As blue herons make their nesting grounds in urban landscapes, Heron Helpers make a point to inform the community about how to help preserve the bird’s natural habitat.
“We want to get out the word about who we are and about how to protect [the herons],” HHH Volunteer Coordinator Barbara Selemon said.
Anderson said people can help protect the herons that are living amongst them in a number of ways, namely by taking actions to avoid bringing in predators. Some examples include waste management and cleanliness, keeping compost in protected containers, not feeding pets outside and leaving food for other animals, and not feeding heron predators such as raccoons and eagles.
The HHH promotes citizen-monitoring programs where people can go on heron tours and watch the birds feeding. Raising funds to support their efforts, the organization has received a $16,500 grant from the Department of Neighborhoods that has helped fund awareness programs in the Seattle area.

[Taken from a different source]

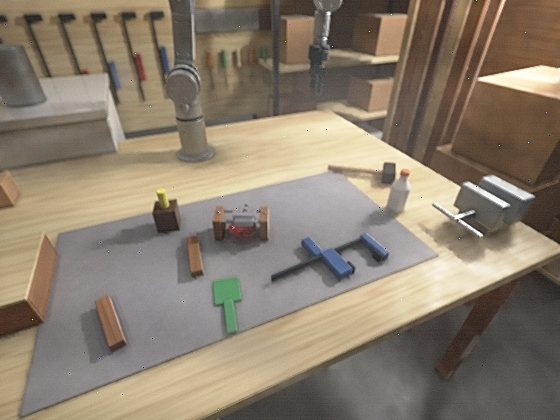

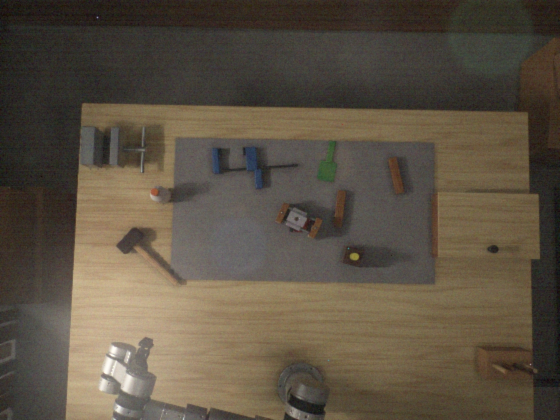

Though walking through the colony in the Kiwanis Ravine is discouraged, there are other places to view herons. The University of Washington campus has seen its share of blue herons, and heron viewing can also take place at Mathews Beach Park and the West Marginal Way Greenbelt.
Even Ballard is home to herons. They hunt for fish at the Ballard Locks and live in the trees along the path west of the Ballard Locks and east of the railroad bridge.